To spur advanced-energy investment, she proposes a Georgia Green Bank offering low-interest loans and has suggested that the state, by investing $40 million annually, could spur $200 million to $250 million in private capital financing. She also proposes building on existing tax incentive programs.
Medicaid expansion
The Medicaid expansion, which most states participate in but Georgia and 17 other states have continued to reject, was introduced at the federal level by President Barack Obama during his Democratic administration. It was meant to work in unison with the Affordable Care Act, or “Obamacare,” much assailed by Republicans with repeal attempts this year.
But so far, federal Medicaid expansion funding remains intact. Abrams proposes that Georgia should change course and take advantage of it to provide Medicaid-funded healthcare access to between 500,000 and 700,000 additional Georgians.
Because other federal funding sources were shifted into the Medicaid expansion, the state in rejecting it lost some funding it previously received.
“By refusing to expand Medicaid we have forced the collapse of rural hospitals, we’ve put our regional hospitals in jeopardy, we have fewer doctors in the places where we need them, and we have put in jeopardy not only our families by our livelihoods,” Abrams said.

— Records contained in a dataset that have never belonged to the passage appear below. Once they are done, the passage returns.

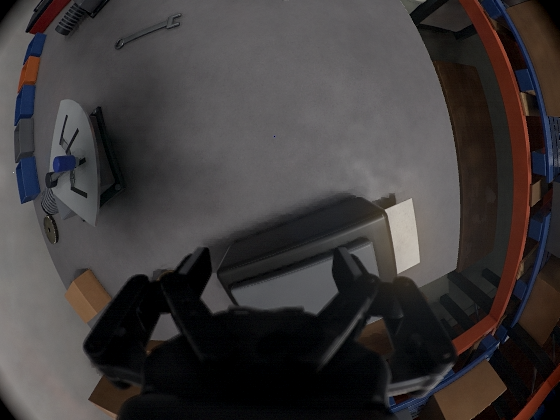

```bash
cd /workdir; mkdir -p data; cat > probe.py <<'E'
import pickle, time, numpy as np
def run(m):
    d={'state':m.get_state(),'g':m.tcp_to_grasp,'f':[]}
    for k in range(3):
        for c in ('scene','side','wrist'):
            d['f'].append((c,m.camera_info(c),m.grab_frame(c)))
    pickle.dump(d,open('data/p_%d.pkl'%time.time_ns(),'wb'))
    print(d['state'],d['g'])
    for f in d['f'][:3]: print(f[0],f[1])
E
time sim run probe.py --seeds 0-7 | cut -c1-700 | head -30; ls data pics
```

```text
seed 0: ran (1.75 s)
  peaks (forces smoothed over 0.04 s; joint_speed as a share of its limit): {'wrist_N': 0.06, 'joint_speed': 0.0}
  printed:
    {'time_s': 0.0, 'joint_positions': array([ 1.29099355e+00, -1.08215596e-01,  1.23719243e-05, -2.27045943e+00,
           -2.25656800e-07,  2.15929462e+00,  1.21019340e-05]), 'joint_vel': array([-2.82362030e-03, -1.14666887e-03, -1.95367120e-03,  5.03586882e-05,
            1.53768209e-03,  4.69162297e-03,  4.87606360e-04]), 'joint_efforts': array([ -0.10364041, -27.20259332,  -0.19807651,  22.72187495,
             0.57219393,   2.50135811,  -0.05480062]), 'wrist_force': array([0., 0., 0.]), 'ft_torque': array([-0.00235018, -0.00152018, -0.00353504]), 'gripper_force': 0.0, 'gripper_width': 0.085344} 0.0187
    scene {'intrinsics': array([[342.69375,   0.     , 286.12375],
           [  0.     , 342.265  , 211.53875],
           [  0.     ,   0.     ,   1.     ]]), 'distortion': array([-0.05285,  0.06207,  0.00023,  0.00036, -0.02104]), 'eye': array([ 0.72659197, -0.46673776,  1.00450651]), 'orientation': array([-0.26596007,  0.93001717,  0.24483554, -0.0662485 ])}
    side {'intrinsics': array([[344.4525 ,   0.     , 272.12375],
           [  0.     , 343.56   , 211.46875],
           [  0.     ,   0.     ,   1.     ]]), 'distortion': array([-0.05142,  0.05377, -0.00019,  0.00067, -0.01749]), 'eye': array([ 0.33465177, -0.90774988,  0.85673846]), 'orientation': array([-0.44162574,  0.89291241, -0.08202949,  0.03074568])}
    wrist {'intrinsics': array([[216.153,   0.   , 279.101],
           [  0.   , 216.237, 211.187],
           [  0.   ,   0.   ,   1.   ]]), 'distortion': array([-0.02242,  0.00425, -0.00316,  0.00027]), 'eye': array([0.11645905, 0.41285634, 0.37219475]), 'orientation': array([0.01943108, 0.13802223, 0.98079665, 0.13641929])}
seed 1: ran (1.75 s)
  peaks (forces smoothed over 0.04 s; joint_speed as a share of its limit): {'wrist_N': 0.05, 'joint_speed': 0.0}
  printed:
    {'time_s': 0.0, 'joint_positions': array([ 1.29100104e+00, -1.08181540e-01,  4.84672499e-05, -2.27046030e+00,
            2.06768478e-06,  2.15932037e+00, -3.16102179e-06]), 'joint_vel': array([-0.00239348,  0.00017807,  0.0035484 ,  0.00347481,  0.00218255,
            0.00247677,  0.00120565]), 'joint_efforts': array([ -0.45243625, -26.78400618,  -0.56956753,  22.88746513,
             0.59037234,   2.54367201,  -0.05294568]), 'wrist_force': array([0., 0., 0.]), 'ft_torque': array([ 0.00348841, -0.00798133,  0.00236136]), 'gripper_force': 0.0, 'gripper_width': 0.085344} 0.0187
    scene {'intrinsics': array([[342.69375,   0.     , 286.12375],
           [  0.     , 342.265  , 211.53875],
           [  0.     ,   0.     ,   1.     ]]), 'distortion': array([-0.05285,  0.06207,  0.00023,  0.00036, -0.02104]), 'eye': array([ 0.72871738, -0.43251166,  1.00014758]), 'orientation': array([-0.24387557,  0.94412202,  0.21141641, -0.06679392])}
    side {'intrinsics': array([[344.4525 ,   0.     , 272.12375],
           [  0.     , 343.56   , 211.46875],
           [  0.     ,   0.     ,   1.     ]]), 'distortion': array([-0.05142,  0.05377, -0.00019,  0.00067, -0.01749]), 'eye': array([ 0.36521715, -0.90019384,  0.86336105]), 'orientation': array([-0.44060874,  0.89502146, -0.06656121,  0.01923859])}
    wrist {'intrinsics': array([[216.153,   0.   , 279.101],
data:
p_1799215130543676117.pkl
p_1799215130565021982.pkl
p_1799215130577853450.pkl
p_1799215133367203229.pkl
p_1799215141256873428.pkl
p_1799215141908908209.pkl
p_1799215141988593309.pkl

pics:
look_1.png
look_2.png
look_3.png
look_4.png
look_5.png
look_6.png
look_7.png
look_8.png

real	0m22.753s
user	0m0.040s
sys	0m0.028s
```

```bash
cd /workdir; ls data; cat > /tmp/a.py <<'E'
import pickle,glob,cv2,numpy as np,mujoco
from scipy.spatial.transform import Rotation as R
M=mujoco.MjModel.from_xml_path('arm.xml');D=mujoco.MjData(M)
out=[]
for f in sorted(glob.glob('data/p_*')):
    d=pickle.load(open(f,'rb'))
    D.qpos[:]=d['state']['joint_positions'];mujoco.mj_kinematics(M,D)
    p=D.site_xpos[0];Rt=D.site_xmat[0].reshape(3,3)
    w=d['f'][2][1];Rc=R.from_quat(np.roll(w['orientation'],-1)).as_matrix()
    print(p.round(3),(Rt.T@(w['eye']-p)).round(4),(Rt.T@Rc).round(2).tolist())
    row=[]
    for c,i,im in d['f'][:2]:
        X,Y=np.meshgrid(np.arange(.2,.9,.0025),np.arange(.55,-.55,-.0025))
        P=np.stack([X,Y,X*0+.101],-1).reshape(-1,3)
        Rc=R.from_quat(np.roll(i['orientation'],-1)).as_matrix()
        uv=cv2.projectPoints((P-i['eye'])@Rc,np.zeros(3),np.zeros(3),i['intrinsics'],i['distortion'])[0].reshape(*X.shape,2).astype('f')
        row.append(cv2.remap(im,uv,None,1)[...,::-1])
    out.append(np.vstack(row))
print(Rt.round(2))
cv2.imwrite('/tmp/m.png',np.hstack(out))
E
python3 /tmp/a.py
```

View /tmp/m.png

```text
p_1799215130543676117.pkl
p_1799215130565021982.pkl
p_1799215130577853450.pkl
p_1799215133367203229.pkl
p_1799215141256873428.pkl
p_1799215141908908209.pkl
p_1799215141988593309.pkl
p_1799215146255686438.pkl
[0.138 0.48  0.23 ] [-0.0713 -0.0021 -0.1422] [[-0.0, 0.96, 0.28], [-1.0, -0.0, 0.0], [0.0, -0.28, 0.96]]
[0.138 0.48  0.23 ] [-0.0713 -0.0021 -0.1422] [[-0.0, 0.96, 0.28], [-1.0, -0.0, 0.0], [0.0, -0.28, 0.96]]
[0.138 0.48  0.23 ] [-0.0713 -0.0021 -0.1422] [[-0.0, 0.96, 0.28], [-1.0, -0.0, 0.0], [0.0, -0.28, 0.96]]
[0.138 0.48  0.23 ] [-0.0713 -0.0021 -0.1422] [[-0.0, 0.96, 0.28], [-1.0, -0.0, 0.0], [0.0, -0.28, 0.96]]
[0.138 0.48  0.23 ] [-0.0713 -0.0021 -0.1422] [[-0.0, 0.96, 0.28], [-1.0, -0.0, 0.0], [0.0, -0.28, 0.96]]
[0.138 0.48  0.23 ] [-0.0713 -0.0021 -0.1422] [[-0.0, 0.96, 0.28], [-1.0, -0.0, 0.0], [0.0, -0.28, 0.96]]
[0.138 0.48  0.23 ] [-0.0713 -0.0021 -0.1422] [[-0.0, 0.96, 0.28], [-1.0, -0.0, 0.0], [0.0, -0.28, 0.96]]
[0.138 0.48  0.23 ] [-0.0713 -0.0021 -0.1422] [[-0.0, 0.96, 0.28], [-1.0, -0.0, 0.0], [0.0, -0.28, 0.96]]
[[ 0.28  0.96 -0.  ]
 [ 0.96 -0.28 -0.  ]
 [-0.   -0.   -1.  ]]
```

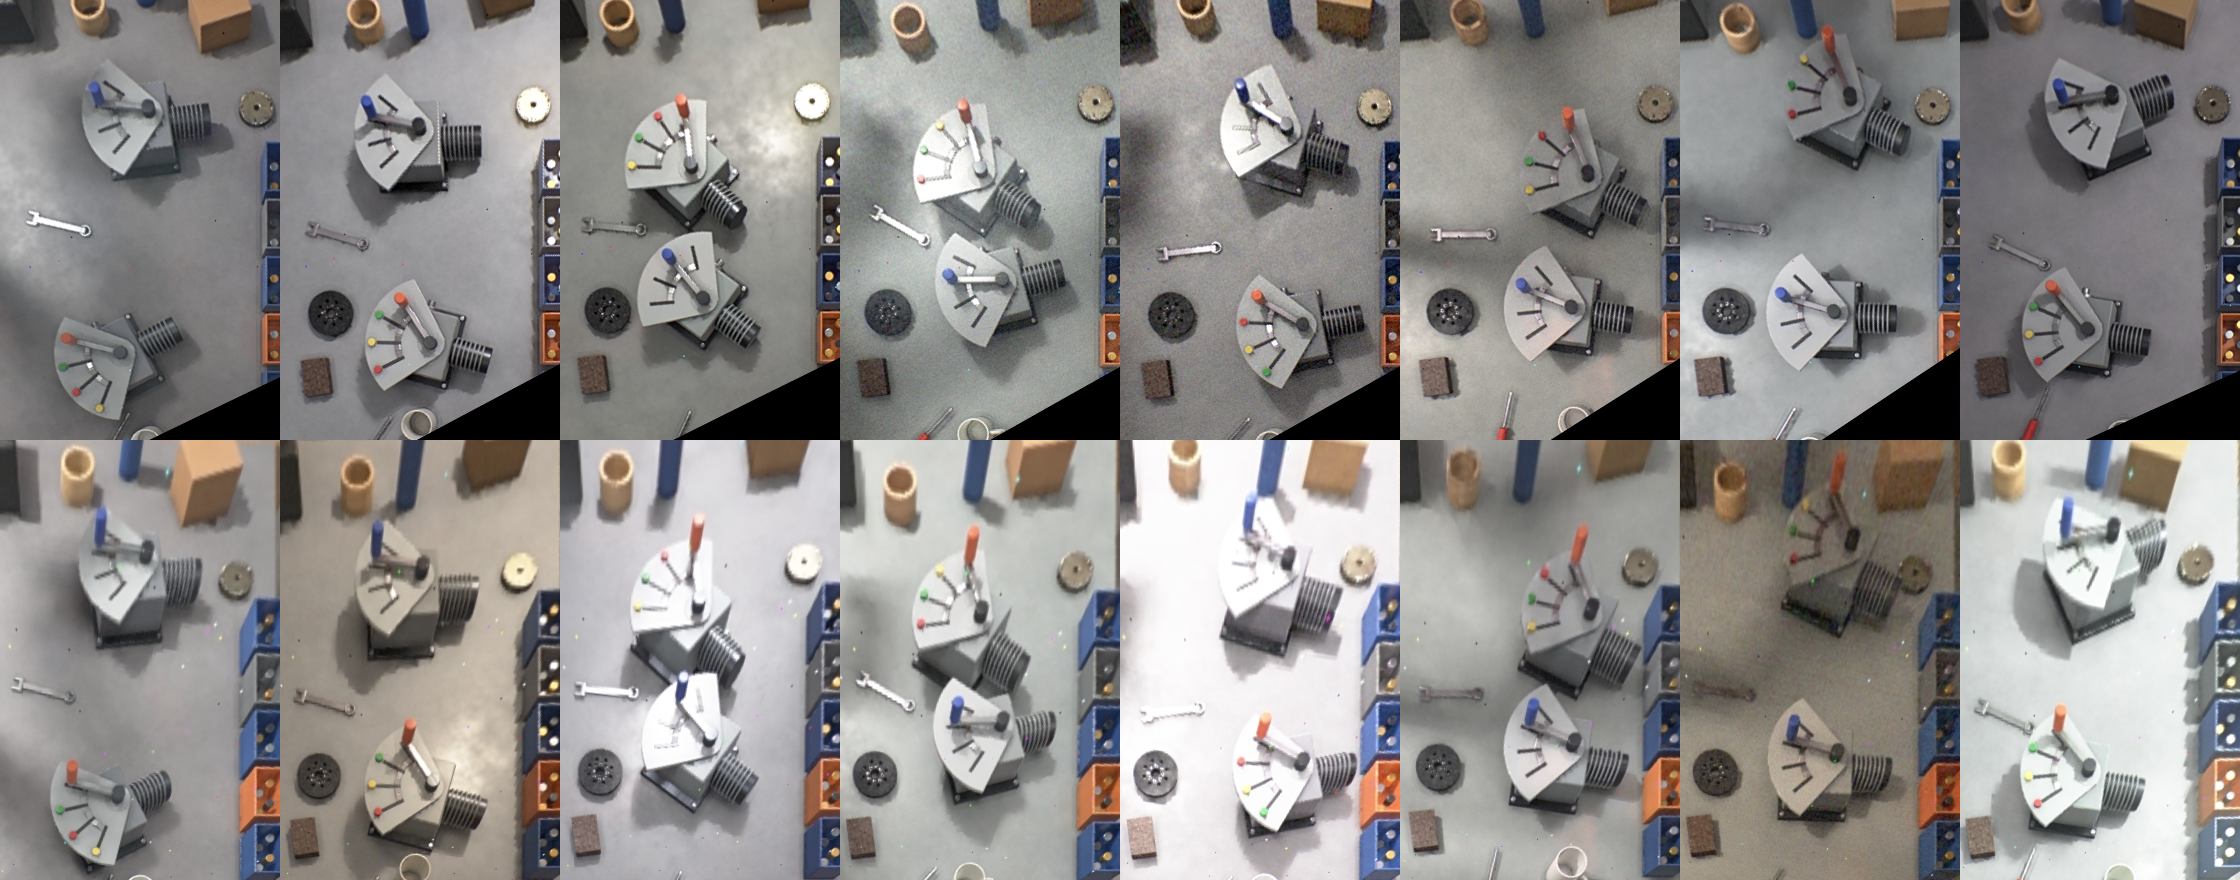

The expansion, she asserts, would also create about 56,000 new jobs in a decade.
Georgia and other states that declined the expansion missed out on the first three years of 100 percent federal funding. But phased steps of 95 percent to 90 percent federal support remain, so at worst Georgia would have to put in $3 billion over the next eight years to draw down $30 billion in health care funding, she said.
Could she do it?
As House minority leader, Abrams annually introduced legislation to expand Medicaid, but these efforts went nowhere in Georgia’s Republican-majority Legislature. Does she think she would have better success with Medicaid expansion as governor?
“I do, because each year when I introduced the Medicaid expansion bill, Republicans would come up to me quietly to tell me they knew I was right, they just didn’t see the ability to get it done under a Republican governor who said ‘no,’” and what I want them to know is I’m going to say ‘yes,’ because these hospitals exist in Democratic and Republican areas,” Abrams said.
The Democratic and Republican primaries will be held May 22 and the general election Nov. 6.